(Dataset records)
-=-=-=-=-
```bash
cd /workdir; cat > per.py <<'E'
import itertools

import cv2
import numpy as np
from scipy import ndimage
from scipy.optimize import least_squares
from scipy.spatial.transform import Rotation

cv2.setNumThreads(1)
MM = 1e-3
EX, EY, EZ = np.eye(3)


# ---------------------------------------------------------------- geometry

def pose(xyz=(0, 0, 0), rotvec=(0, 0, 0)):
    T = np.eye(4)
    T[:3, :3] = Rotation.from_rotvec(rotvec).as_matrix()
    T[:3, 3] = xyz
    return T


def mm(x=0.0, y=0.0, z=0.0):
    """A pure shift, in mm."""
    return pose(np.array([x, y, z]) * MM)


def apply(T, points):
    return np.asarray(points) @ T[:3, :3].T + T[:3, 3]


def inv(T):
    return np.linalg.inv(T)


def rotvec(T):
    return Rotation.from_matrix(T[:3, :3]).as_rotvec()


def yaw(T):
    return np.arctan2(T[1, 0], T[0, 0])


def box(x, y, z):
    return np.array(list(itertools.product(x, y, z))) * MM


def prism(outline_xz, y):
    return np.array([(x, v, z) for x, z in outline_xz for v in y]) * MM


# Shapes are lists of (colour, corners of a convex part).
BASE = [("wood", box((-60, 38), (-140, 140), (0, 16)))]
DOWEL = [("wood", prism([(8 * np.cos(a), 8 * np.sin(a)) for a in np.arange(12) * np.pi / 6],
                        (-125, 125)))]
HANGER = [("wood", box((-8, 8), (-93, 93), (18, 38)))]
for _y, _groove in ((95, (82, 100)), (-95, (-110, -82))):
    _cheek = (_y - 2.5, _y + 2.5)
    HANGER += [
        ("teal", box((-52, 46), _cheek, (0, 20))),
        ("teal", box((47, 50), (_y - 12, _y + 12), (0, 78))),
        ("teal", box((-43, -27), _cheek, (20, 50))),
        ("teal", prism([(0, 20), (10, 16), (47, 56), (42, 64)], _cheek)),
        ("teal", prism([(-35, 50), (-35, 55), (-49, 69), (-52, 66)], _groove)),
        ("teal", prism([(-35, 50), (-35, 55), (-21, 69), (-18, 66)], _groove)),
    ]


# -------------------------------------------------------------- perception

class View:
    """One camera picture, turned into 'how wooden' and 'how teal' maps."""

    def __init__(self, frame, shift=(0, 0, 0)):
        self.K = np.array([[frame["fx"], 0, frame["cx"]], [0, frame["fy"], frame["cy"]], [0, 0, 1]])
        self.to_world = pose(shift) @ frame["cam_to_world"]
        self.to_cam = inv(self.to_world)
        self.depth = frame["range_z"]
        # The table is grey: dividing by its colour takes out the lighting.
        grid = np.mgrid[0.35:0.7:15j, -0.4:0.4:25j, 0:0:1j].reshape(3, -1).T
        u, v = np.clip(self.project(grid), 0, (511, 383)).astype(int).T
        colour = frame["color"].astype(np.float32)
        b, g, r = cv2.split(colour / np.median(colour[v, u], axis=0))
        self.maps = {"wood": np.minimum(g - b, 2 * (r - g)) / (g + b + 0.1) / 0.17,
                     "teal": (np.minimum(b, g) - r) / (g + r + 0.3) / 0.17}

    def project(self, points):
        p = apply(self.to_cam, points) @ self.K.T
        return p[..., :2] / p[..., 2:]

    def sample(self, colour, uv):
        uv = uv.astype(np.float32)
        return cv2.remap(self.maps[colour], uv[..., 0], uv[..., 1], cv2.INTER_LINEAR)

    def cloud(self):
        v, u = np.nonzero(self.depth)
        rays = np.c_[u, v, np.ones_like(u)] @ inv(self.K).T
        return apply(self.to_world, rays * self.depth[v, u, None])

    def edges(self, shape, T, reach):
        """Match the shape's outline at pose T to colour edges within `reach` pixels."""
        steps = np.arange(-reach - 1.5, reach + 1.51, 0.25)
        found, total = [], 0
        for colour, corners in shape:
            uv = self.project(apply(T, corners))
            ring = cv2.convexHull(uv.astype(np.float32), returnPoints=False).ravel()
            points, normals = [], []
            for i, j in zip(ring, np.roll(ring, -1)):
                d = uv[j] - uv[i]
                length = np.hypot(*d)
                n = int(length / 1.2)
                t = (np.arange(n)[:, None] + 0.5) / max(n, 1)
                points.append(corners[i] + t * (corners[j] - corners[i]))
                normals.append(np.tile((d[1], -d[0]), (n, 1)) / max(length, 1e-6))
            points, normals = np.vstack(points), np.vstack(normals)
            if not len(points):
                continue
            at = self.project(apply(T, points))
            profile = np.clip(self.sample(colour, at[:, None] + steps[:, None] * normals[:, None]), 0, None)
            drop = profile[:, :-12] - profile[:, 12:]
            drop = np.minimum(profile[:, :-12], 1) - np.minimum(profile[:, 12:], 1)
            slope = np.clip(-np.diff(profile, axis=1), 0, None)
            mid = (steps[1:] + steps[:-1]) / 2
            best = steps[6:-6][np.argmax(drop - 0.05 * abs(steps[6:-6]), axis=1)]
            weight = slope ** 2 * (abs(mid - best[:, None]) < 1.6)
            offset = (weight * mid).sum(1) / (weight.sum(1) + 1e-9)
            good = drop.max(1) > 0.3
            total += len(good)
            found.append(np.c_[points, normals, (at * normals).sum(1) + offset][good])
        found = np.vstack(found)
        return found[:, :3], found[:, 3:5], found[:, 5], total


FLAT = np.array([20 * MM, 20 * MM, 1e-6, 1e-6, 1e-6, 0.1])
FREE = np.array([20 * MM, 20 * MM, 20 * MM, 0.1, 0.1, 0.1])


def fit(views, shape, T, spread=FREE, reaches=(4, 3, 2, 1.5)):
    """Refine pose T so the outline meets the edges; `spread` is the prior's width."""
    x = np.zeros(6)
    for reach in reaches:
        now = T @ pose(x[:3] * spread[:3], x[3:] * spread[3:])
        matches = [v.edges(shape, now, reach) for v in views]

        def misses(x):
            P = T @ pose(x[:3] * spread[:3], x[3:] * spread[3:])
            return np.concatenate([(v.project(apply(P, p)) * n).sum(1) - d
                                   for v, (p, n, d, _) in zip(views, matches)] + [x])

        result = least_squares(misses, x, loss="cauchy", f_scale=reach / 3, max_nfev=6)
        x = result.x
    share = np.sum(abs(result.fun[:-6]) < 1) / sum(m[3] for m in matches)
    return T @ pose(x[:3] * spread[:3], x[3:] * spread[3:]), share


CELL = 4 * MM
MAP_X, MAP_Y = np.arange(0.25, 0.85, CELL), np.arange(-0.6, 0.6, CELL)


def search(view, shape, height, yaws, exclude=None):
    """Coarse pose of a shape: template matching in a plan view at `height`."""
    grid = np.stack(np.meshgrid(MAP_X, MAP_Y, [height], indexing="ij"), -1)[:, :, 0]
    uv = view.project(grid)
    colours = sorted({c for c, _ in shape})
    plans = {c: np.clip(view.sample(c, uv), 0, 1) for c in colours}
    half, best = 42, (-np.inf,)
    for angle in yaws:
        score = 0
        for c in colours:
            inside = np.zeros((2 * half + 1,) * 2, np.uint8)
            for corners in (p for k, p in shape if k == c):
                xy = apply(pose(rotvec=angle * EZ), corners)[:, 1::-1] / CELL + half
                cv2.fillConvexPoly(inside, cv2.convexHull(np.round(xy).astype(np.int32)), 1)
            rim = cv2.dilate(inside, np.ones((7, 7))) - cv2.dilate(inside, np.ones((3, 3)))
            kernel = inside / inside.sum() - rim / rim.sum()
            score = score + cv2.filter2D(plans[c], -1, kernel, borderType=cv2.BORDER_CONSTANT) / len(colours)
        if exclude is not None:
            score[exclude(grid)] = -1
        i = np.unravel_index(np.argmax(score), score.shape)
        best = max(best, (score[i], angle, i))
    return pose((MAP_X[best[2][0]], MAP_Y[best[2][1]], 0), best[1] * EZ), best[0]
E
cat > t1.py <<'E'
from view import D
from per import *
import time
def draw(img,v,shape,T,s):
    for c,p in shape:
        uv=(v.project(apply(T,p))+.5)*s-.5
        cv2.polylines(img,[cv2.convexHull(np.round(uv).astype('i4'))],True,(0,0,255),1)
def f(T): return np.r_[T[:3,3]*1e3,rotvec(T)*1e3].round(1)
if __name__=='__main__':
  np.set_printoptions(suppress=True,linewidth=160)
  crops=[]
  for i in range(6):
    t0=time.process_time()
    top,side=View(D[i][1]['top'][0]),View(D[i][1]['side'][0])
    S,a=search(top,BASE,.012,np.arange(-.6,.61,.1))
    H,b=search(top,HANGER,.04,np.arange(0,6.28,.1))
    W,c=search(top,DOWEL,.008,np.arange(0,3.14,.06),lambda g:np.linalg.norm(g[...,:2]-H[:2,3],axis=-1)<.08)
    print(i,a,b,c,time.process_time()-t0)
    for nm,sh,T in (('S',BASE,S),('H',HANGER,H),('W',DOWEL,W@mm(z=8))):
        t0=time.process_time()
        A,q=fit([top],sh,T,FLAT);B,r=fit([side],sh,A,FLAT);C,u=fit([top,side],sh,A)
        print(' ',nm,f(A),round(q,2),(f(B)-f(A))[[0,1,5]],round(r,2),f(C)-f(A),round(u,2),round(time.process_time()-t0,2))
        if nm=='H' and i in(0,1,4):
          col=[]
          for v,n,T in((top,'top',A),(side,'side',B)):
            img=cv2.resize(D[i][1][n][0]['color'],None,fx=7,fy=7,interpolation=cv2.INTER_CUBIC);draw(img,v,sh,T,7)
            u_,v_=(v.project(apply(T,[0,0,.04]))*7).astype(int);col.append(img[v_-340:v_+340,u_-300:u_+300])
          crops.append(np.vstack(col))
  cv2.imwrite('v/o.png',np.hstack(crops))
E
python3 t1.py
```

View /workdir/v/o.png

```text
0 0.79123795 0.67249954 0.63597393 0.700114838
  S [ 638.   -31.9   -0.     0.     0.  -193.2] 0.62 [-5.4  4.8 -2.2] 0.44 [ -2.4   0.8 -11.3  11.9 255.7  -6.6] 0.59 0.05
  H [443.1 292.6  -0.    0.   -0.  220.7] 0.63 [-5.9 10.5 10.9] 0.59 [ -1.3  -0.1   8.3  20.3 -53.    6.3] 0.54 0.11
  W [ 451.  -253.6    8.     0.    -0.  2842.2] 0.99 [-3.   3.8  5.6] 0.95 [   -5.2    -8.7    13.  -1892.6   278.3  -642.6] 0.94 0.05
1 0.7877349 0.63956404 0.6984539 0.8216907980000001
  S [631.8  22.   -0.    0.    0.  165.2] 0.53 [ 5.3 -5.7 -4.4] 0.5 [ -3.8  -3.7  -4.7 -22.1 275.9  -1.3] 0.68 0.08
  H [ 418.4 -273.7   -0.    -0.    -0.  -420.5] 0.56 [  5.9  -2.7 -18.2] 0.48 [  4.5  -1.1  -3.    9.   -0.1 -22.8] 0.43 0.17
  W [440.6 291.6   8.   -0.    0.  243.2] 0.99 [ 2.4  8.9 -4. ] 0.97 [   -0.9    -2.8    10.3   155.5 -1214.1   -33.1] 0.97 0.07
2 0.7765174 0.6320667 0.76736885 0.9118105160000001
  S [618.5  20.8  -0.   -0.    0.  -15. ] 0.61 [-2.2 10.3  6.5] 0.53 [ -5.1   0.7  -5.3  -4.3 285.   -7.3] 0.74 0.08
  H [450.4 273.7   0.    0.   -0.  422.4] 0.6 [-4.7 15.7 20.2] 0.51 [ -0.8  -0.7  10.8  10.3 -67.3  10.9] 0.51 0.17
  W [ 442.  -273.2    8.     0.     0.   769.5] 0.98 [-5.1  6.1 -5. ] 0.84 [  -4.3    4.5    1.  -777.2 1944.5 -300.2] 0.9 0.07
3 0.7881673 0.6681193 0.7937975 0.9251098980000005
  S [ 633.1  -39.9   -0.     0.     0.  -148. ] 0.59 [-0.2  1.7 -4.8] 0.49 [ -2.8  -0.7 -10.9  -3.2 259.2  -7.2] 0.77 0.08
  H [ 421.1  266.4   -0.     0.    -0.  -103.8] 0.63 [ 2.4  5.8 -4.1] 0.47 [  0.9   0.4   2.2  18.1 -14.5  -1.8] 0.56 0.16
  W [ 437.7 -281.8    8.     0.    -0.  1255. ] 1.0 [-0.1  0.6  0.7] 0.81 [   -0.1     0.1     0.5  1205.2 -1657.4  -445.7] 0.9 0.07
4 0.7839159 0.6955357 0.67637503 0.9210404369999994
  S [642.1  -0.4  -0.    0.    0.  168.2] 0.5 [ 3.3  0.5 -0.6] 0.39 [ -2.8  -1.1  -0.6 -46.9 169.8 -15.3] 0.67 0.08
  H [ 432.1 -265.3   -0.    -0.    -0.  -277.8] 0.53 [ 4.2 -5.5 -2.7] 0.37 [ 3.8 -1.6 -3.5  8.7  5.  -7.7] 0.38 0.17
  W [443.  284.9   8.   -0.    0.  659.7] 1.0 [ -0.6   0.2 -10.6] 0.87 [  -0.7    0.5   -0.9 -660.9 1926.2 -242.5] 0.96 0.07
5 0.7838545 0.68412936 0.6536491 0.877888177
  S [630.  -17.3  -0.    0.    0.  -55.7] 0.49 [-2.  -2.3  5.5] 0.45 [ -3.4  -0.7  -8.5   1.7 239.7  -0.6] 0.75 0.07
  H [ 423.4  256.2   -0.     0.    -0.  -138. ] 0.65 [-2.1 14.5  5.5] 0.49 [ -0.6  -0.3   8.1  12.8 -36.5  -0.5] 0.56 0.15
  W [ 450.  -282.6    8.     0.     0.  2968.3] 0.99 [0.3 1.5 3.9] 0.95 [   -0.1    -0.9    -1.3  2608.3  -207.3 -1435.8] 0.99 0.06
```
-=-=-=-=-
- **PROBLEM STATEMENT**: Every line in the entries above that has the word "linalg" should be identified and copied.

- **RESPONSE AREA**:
    return np.linalg.inv(T)
    W,c=search(top,DOWEL,.008,np.arange(0,3.14,.06),lambda g:np.linalg.norm(g[...,:2]-H[:2,3],axis=-1)<.08)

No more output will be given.